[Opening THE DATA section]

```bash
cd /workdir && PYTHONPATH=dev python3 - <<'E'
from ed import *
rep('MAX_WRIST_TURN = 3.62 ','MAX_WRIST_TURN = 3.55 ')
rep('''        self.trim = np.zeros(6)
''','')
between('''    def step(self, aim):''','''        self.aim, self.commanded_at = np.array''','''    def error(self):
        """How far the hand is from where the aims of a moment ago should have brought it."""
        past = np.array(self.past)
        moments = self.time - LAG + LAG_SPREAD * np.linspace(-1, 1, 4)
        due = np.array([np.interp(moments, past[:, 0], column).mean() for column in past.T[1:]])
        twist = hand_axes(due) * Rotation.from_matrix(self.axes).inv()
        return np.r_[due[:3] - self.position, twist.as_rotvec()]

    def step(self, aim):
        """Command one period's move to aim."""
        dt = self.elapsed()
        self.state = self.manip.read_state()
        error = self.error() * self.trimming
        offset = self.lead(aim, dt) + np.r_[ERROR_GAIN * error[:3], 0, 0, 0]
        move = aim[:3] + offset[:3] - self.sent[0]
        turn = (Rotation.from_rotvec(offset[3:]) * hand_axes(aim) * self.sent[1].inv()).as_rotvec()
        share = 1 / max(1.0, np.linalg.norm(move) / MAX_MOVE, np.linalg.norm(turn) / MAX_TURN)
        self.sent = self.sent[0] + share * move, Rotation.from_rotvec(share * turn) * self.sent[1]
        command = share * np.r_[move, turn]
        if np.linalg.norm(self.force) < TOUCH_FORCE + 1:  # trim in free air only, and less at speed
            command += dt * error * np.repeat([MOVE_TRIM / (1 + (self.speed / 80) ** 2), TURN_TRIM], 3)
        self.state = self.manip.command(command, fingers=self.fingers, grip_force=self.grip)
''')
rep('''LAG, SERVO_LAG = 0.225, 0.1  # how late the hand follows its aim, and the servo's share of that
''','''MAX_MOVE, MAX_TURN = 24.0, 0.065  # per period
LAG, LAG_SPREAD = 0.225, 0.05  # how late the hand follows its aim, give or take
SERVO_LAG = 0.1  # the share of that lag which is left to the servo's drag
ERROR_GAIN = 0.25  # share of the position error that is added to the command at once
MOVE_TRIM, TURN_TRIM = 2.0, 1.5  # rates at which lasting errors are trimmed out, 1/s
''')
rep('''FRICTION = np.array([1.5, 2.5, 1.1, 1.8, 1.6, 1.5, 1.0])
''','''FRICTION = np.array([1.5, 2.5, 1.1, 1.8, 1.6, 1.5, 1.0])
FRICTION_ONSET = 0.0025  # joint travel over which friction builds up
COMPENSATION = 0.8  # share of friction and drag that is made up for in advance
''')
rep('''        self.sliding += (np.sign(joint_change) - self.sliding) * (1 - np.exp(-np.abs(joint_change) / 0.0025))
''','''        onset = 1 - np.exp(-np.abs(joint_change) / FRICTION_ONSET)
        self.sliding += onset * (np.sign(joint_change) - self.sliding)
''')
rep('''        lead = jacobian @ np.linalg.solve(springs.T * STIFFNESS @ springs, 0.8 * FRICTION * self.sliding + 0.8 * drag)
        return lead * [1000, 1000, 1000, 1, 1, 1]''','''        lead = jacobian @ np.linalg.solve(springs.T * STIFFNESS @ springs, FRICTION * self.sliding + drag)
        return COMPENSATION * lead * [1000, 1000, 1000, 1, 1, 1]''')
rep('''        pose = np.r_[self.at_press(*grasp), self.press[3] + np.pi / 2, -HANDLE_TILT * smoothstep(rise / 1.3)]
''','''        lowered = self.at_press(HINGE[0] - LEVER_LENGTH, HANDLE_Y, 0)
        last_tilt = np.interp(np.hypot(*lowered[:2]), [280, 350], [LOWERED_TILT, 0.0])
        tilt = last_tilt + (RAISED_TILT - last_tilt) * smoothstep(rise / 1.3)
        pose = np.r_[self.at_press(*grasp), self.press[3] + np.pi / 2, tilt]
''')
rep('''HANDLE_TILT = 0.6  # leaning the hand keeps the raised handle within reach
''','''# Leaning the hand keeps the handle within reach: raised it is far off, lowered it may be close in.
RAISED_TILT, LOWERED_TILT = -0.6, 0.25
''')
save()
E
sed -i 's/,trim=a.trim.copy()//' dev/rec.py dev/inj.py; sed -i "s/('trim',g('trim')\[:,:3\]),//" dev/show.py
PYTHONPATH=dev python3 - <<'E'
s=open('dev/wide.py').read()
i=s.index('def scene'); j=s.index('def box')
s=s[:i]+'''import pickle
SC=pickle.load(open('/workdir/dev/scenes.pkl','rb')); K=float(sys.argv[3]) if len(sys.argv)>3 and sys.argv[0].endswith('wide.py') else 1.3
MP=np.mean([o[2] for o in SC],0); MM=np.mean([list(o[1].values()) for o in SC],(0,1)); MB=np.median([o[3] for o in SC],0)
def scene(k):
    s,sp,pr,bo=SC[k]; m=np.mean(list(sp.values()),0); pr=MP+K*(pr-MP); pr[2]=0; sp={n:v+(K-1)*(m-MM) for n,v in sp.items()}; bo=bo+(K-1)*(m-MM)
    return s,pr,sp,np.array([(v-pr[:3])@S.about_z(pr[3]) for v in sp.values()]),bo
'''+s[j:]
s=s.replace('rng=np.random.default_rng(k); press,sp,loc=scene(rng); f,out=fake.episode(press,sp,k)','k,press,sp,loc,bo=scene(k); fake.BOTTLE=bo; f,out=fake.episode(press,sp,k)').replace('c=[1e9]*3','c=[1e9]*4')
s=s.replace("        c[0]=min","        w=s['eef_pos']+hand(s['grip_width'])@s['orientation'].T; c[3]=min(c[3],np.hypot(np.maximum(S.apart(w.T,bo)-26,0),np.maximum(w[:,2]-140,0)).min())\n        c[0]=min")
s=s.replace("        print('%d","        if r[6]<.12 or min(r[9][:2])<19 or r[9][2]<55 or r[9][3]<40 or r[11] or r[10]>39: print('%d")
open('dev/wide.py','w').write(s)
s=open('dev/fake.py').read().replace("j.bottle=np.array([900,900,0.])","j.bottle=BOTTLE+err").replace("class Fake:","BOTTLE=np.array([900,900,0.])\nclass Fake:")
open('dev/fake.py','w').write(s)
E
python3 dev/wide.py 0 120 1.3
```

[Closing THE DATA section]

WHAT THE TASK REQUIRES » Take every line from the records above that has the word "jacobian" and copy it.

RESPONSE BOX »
rep('''        lead = jacobian @ np.linalg.solve(springs.T * STIFFNESS @ springs, 0.8 * FRICTION * self.sliding + 0.8 * drag)
        return lead * [1000, 1000, 1000, 1, 1, 1]''','''        lead = jacobian @ np.linalg.solve(springs.T * STIFFNESS @ springs, FRICTION * self.sliding + drag)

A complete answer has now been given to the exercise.